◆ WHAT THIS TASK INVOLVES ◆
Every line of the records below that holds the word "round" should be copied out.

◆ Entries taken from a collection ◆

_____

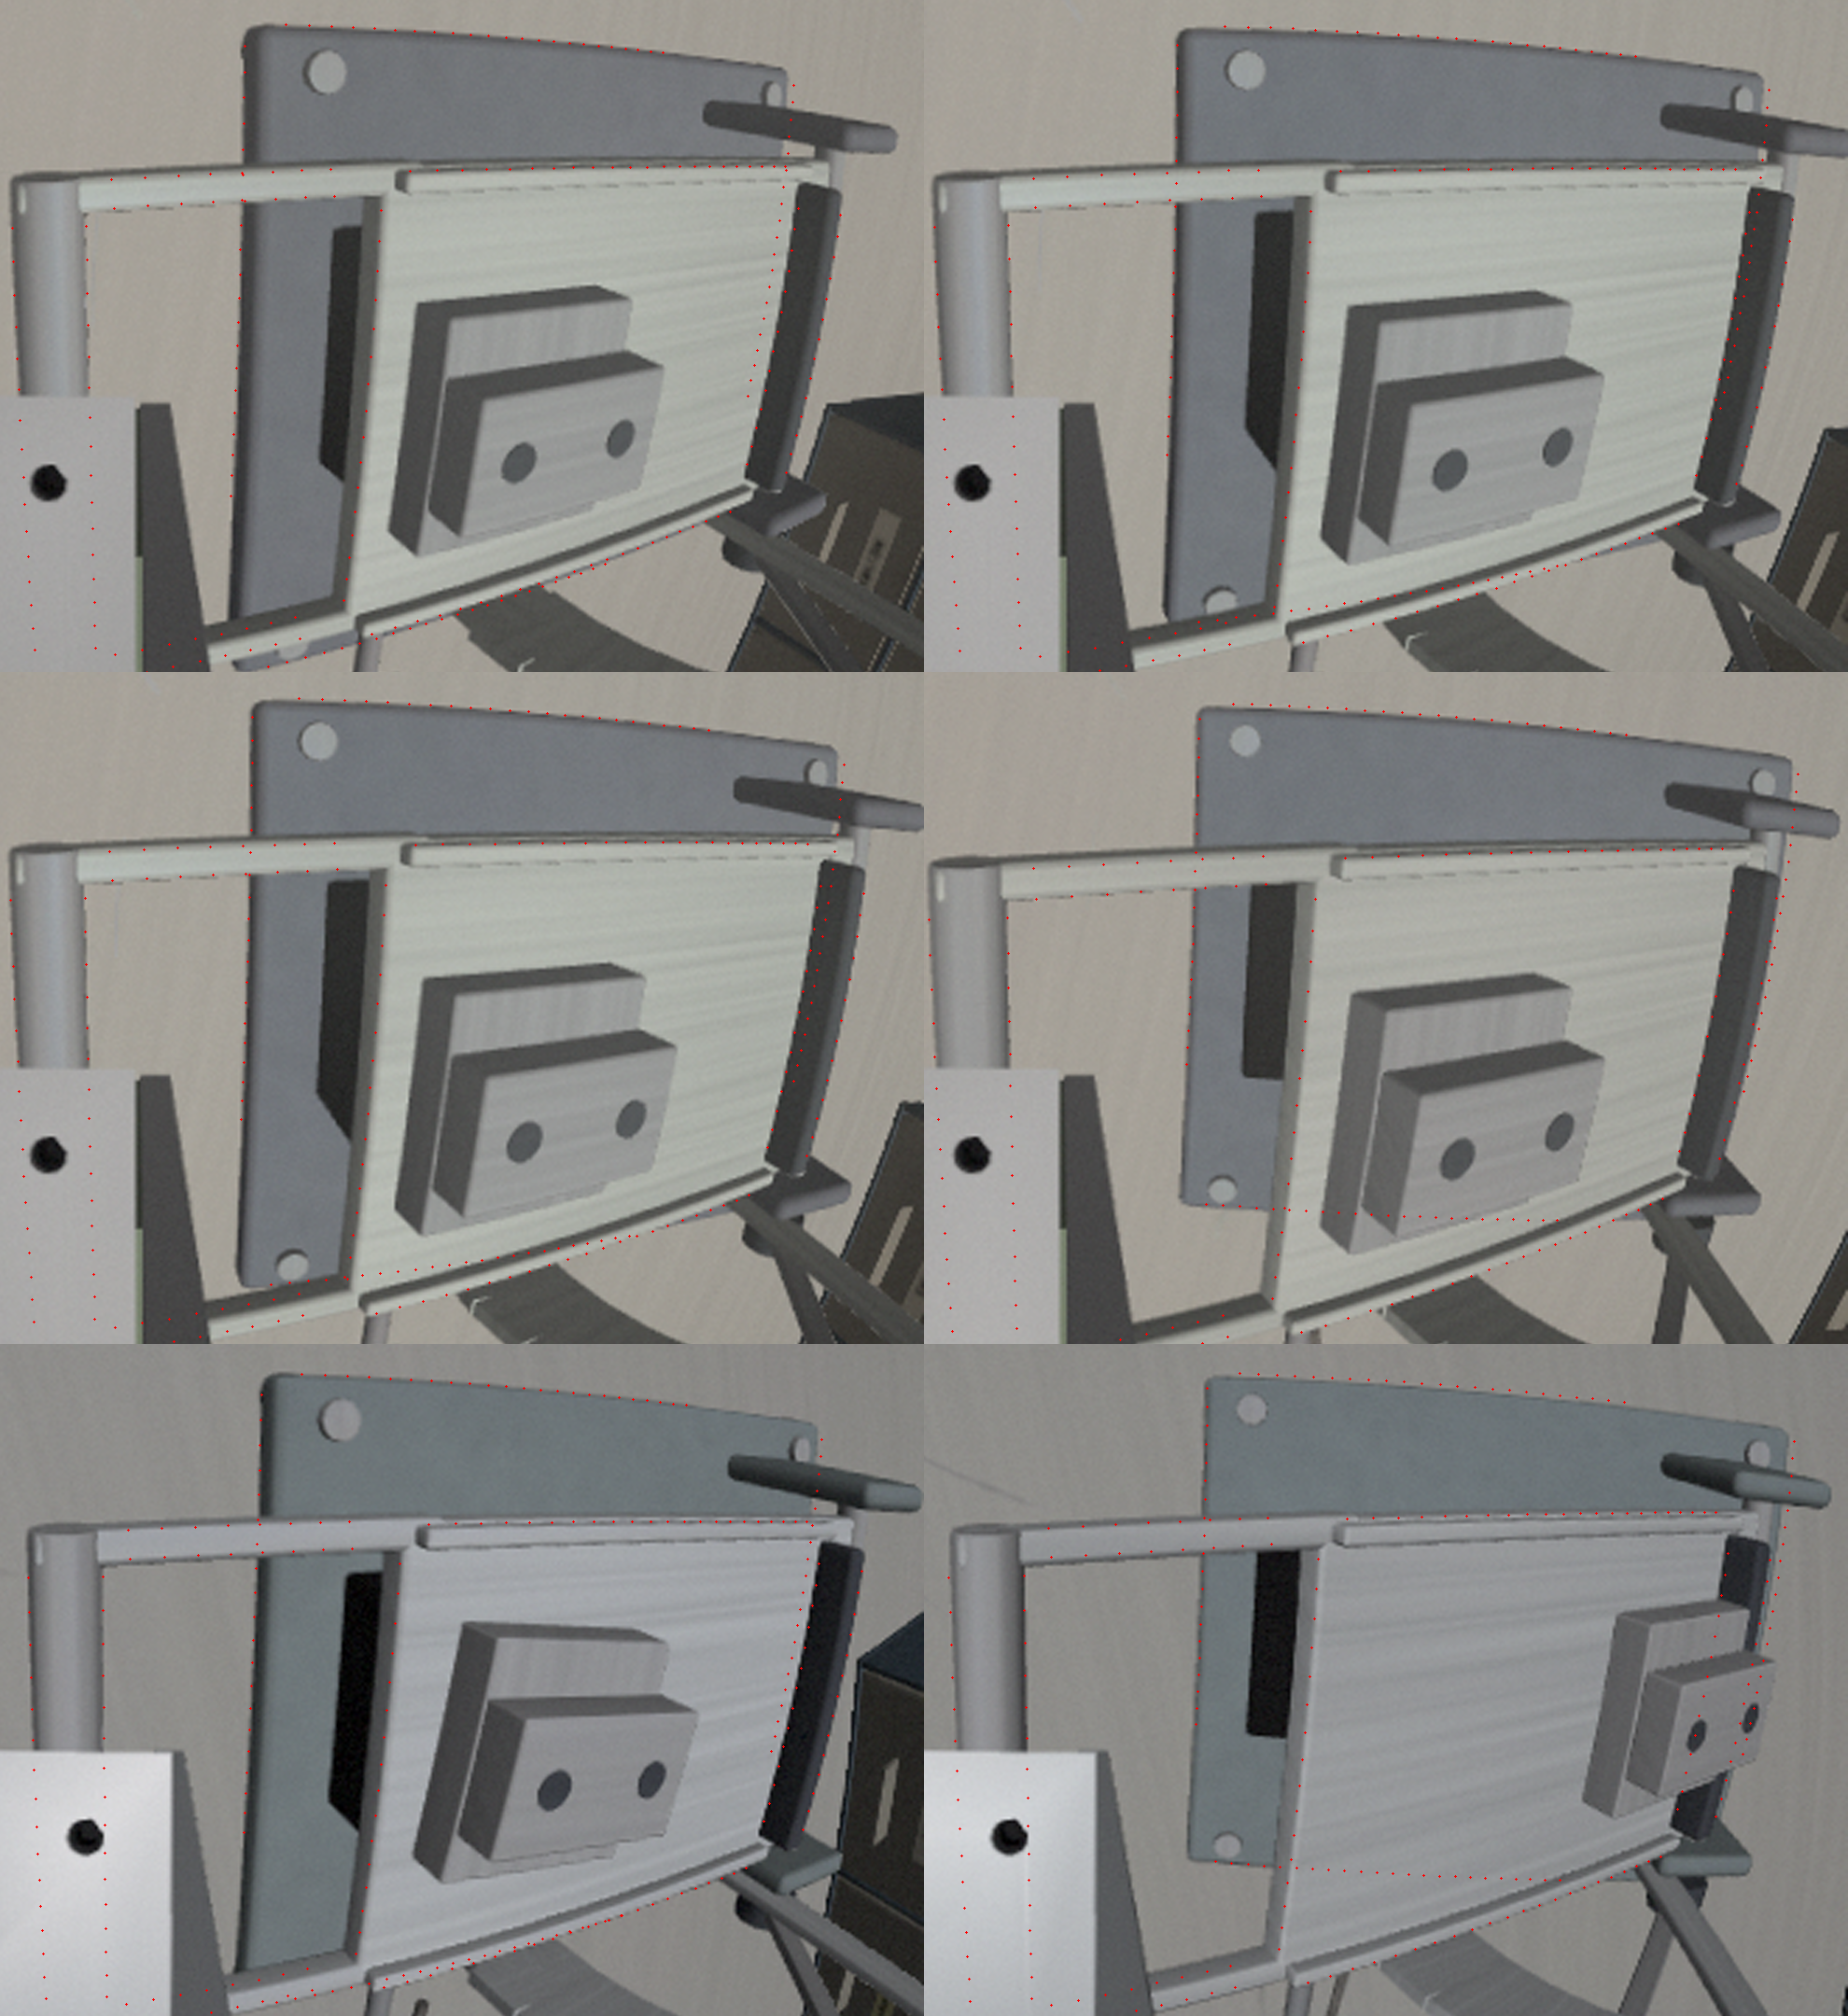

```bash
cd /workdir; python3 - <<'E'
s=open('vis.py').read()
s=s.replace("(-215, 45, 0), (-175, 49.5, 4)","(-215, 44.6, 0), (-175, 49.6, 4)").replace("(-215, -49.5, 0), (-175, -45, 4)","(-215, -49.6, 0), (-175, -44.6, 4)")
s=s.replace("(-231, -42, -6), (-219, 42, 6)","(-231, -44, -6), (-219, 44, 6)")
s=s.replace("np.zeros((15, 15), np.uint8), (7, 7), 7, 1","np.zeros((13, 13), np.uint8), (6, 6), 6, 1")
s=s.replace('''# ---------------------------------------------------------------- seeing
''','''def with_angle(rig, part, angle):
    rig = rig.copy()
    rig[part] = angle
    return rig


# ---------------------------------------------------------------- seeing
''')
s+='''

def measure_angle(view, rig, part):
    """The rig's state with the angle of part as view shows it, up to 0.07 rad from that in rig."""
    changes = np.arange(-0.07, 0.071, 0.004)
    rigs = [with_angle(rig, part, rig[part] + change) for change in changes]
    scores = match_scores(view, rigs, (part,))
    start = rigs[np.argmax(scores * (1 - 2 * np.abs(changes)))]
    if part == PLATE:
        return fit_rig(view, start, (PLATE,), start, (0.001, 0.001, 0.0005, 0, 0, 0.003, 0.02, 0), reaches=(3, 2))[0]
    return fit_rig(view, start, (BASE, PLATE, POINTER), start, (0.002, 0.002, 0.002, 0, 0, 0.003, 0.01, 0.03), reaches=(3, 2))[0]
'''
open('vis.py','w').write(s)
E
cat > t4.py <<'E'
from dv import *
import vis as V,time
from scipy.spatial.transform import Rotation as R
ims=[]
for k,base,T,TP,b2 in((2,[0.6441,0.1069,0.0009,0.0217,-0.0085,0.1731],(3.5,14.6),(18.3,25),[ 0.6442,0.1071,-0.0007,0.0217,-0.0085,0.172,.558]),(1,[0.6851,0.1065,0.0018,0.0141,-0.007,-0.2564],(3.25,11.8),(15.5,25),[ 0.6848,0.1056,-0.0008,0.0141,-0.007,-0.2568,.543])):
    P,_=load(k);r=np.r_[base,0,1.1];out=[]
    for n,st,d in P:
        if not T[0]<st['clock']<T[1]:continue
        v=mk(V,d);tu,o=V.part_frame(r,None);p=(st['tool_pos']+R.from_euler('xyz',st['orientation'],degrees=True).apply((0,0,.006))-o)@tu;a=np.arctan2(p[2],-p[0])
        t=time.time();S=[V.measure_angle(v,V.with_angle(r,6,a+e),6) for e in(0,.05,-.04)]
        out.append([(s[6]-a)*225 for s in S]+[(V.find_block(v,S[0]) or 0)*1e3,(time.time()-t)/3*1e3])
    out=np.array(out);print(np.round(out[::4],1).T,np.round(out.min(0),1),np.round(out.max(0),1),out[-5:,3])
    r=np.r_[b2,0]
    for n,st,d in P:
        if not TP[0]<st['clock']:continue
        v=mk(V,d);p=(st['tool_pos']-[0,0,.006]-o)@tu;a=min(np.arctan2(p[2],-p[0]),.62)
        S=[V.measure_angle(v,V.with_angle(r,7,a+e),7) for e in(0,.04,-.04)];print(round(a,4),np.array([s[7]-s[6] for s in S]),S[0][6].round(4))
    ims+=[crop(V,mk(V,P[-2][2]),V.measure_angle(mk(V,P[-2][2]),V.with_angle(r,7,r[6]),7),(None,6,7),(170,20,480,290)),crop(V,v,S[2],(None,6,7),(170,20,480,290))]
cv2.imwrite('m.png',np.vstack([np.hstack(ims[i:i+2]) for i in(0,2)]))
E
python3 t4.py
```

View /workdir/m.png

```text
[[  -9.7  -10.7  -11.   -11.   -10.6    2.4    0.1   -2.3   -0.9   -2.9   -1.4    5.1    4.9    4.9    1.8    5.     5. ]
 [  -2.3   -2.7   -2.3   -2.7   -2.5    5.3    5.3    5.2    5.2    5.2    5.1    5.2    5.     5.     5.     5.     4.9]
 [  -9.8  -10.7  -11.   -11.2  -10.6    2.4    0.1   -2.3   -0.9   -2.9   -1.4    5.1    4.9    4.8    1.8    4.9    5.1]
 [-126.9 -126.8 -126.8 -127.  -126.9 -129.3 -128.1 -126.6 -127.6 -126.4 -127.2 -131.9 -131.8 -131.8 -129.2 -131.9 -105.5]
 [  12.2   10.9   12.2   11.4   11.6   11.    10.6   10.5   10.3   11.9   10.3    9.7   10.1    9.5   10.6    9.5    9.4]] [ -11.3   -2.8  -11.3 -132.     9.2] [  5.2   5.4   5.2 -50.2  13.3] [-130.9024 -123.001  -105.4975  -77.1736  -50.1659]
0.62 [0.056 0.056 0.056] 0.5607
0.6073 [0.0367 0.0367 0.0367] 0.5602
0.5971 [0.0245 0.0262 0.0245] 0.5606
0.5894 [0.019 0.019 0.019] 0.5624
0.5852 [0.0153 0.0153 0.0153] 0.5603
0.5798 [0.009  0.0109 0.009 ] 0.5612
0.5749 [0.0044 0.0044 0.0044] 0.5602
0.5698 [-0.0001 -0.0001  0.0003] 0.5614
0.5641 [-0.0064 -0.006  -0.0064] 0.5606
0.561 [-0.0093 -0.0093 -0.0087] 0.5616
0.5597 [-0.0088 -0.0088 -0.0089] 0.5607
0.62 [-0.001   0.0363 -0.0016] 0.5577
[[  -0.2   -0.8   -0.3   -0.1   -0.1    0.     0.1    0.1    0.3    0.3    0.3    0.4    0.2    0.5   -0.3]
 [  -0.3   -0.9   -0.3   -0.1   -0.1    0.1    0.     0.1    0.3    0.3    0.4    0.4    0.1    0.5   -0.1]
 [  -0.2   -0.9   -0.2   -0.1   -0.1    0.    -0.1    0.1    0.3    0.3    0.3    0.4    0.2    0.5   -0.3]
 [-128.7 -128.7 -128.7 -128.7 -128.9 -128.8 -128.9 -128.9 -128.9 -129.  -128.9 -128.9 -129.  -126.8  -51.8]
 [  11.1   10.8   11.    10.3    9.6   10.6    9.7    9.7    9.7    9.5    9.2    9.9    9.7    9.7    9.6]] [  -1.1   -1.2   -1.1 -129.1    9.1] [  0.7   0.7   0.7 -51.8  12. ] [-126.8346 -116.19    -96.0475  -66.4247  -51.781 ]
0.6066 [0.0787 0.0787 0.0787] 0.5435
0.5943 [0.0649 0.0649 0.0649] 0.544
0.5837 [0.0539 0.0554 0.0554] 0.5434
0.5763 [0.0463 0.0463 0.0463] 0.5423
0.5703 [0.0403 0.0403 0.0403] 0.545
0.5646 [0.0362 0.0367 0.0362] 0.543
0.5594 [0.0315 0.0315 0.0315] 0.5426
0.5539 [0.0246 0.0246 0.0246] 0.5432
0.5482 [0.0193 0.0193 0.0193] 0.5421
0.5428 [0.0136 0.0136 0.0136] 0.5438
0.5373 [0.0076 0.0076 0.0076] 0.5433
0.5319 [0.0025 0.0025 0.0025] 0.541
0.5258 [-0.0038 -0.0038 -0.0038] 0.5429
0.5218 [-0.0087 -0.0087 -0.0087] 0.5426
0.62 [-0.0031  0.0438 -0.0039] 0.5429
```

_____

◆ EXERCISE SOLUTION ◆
    out=np.array(out);print(np.round(out[::4],1).T,np.round(out.min(0),1),np.round(out.max(0),1),out[-5:,3])
        S=[V.measure_angle(v,V.with_angle(r,7,a+e),7) for e in(0,.04,-.04)];print(round(a,4),np.array([s[7]-s[6] for s in S]),S[0][6].round(4))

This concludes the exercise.